You don’t get nothing for being an angel child,

So you might as well get real busy and real wild

Or

If you can’t do the Charleston or the do the pigeon wing,

You sure can shake that thing.

As the parties became more prevalent, hosts and hostesses often advertised the Southern culinary specialties that would be sold.

Ribbon Maws and Trotters a Specialty

Fall in Line and Watch Your Step,

For there’ll be a lot of browns with plenty of pep at

A Social Whist Party

Given by Lucille & Minnie

149 West 117 Street, N.Y. GR. Floor, W,

Saturday Evening, Nov. 2nd 1929

Furniture was cleaned out, chairs borrowed from a local funeral parlor, and voilà. The lights were turned down low, with a red or blue bulb added for atmosphere. A pickup band of out-of-work musicians was usually available, and a spread of Southern fare was set out. Items such as pigs’ feet, Hoppin’ John, ham hocks and cabbage, okra gumbo, sweet potato pone, and the tomato-infused rice that is called “mulatto rice” in Savannah might be served along with the ever-present fried chicken. Soon, someone was guaranteed to start singing, and a good time was had by all. A nominal fee was charged, and if the tenant was lucky, at evening’s end there would be enough in the till to pay the rent for another month. Harlem Renaissance poet and writer Langston Hughes recalled:

The Saturday Night rent parties that I attended were often more amusing than any night club, in small apartments where God knows who lived—because the guests seldom did—but where the piano would often be augmented by a guitar, or an odd coronet, or somebody with a pair of drums walking in off the street. And where awful bootleg whiskey and good fried fish or steaming chitterlings were sold at very low prices. And the dancing and singing and impromptu entertaining went on until dawn came in at the windows.

The rent parties were another side of the entrepreneurial impulse. Some grew into regular events and even grew into mini clubs and clandestine temporary restaurants.

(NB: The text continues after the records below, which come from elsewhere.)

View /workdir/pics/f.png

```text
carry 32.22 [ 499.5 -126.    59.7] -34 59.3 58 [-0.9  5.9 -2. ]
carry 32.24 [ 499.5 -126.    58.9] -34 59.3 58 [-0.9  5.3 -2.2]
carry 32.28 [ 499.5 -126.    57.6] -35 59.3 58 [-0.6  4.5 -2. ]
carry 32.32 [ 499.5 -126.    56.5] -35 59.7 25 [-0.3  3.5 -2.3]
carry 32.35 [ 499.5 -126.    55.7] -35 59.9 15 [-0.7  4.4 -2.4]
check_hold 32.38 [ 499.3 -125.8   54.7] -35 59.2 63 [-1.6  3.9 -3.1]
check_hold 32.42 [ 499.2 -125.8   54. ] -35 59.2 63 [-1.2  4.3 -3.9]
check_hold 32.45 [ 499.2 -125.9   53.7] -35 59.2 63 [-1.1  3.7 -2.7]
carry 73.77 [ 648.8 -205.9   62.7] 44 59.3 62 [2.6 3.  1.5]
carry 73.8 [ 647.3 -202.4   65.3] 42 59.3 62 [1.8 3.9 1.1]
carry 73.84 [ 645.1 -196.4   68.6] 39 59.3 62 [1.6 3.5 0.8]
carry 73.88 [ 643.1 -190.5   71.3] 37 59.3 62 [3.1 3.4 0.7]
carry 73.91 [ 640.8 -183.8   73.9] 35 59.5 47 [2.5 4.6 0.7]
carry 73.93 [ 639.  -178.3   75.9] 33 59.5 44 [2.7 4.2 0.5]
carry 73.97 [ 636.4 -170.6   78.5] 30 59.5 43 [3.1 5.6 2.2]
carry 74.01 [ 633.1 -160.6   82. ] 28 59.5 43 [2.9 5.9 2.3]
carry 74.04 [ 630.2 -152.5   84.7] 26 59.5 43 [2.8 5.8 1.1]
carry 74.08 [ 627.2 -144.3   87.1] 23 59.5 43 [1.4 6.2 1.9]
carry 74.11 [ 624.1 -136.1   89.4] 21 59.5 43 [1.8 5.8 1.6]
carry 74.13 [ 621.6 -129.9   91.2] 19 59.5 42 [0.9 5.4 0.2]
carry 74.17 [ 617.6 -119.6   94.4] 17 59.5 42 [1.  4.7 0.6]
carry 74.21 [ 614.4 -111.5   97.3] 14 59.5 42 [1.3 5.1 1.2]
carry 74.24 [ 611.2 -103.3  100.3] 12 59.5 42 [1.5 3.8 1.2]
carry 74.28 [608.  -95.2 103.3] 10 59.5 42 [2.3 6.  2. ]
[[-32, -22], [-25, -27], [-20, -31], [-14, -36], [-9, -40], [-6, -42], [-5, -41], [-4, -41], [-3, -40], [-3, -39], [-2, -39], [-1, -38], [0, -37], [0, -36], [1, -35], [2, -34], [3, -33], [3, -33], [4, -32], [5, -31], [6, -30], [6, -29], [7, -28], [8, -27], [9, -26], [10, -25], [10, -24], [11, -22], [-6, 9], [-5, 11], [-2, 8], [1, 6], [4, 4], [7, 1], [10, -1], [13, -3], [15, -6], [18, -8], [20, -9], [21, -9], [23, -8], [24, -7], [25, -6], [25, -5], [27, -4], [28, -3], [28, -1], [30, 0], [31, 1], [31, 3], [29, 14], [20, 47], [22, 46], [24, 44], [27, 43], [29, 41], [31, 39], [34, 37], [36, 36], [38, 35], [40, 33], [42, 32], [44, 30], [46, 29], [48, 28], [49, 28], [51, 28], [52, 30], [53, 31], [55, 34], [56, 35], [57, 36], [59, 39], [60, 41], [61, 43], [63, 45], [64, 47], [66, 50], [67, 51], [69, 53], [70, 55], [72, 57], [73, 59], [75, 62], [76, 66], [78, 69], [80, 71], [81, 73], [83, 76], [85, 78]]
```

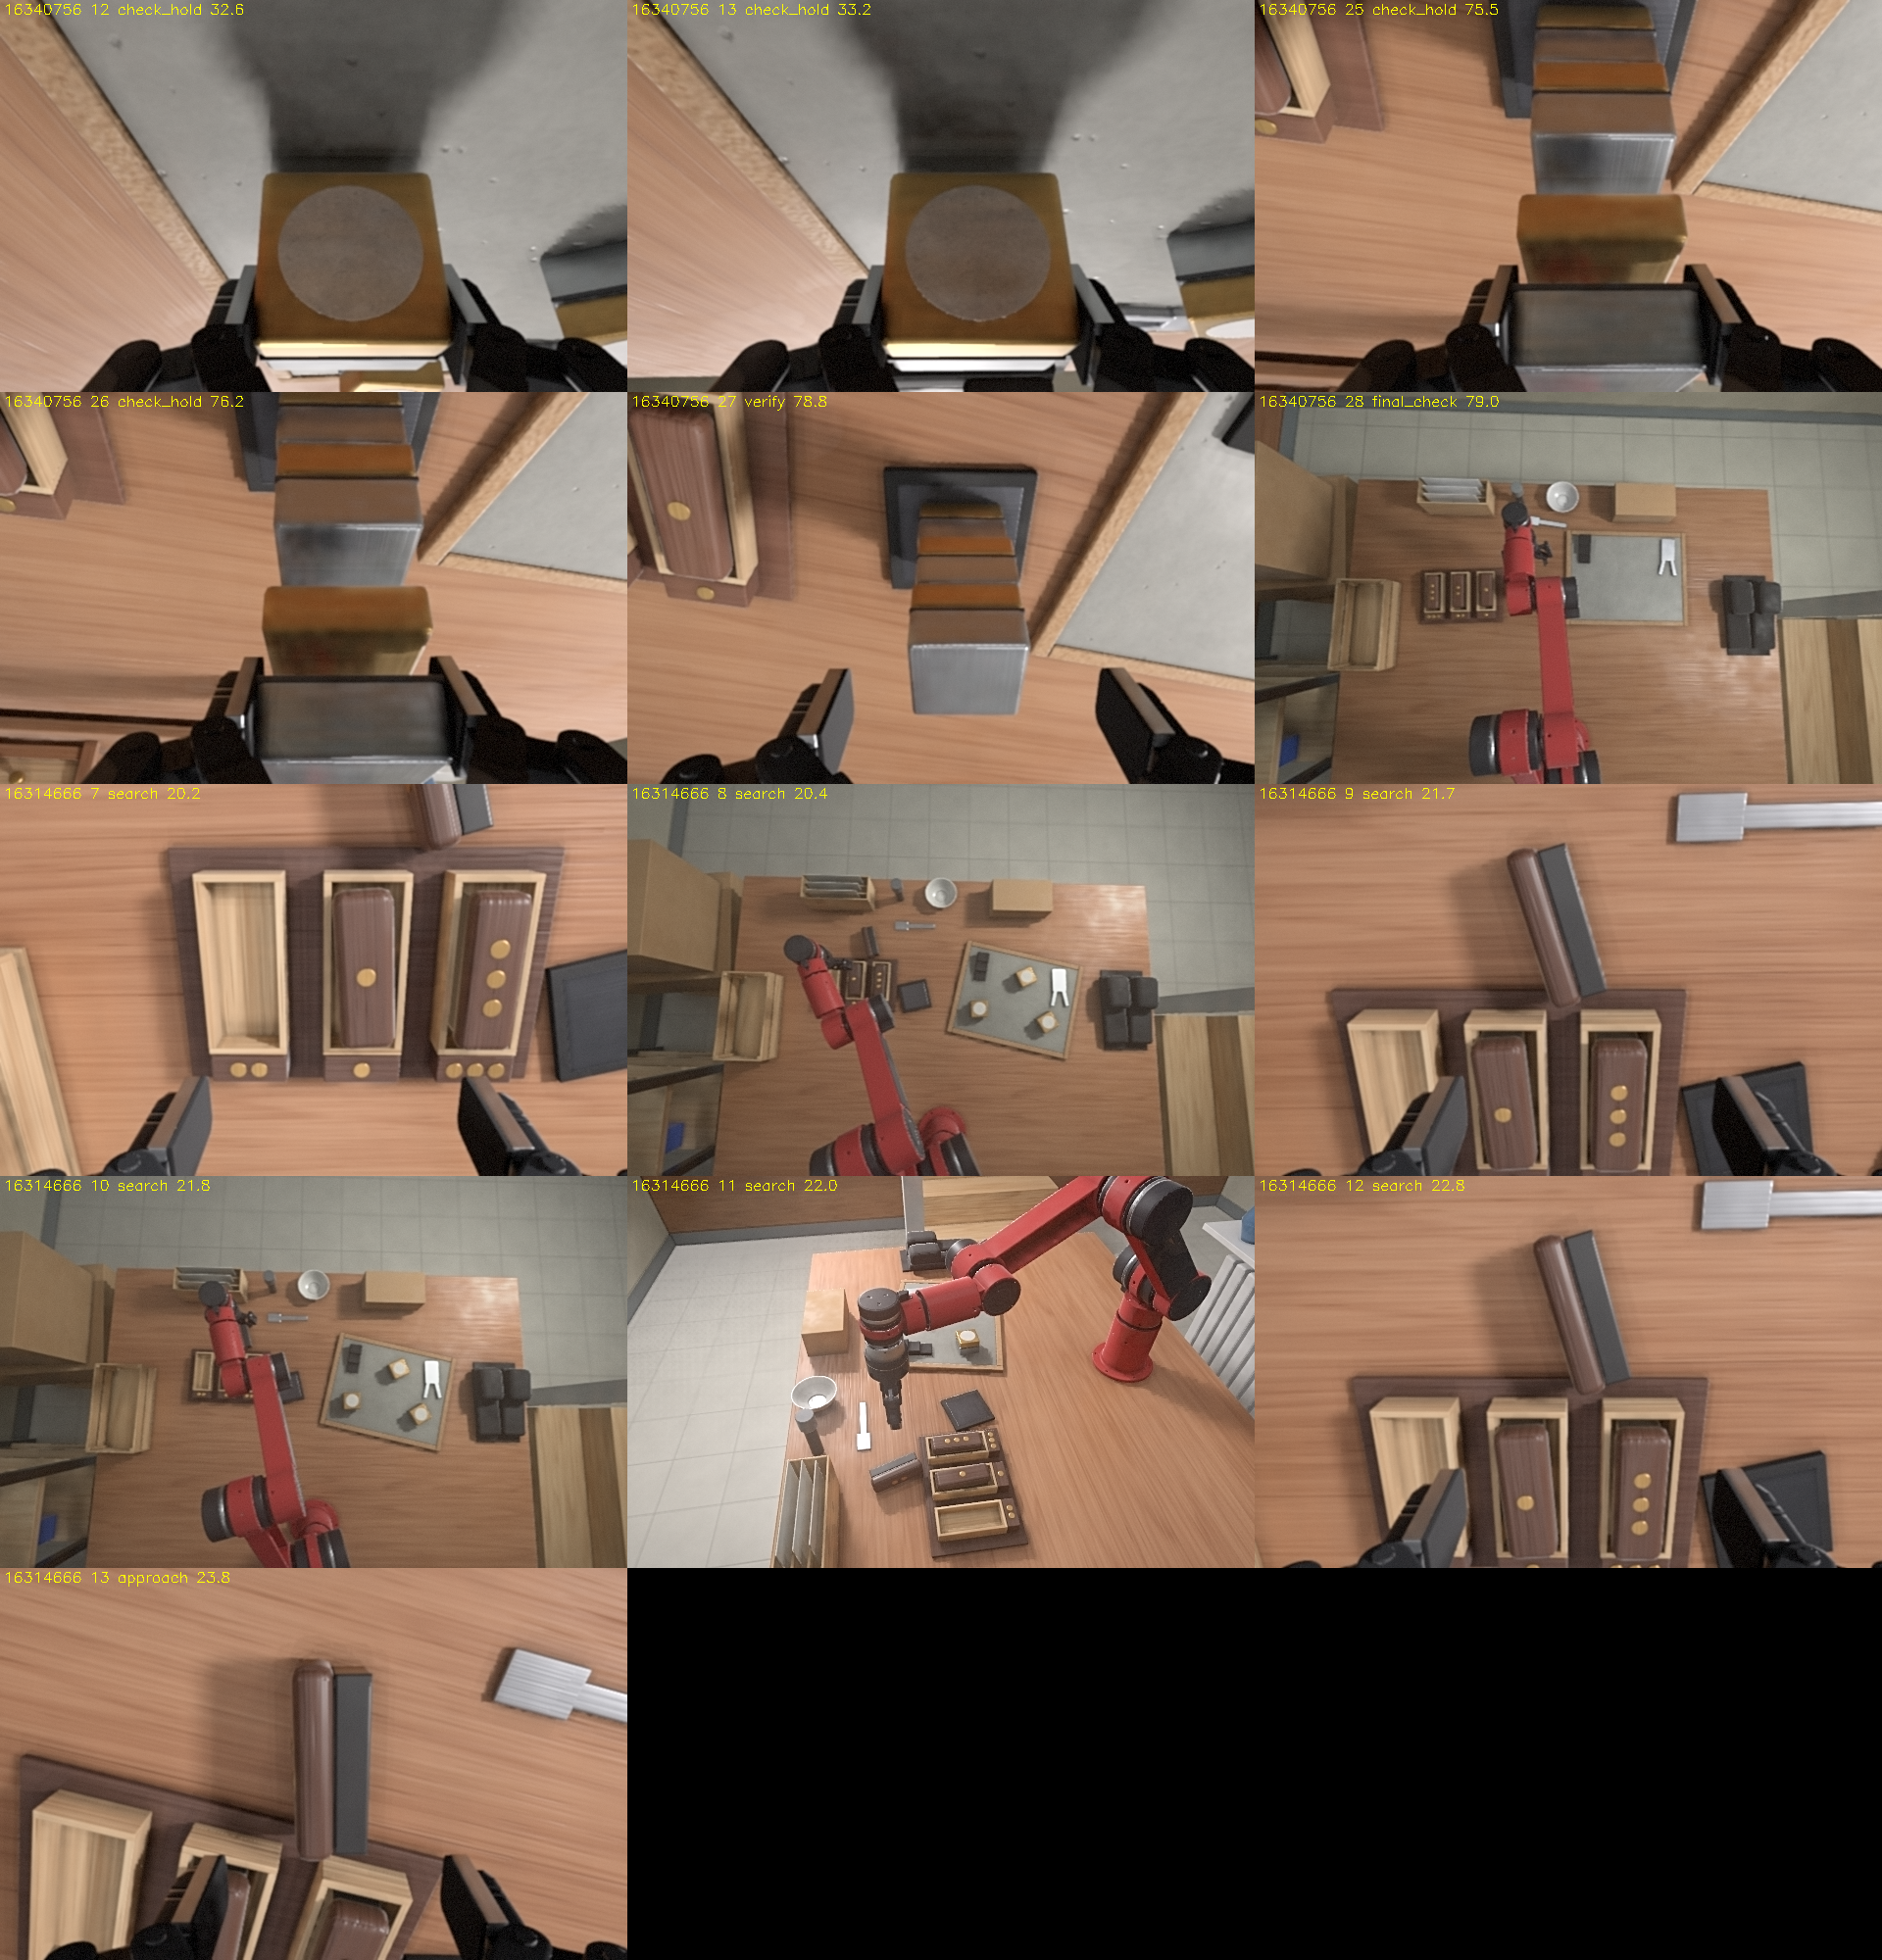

Harlem, like much of the African American world of the time, also had its class divide. While the mass of people worked daily at small jobs and menial tasks as domestics and laborers, there were also those exceptional people who had growing power, prestige, and wealth. The black political views of how the African American community little more than fifty years from enslavement would grow and prosper were divided between the ideas of two men: W. E. B. Du Bois and Booker T. Washington.

A seminal figure of the period, Du Bois was a Northerner who grew up in Massachusetts. He was educated at Fisk University, one of the historically black institutions of higher learning that had sprung up in the South post-Emancipation. Later, he became the first black man to be awarded a Harvard doctorate and also pursued graduate study in Germany. Du Bois argued that the “Talented Tenth,” the educationally and socially advantaged 10 percent of the Community, would rise and “pull all that are worthy of saving up to their vantage ground” and held that a liberal arts education for that segment of the population was the key to African American success.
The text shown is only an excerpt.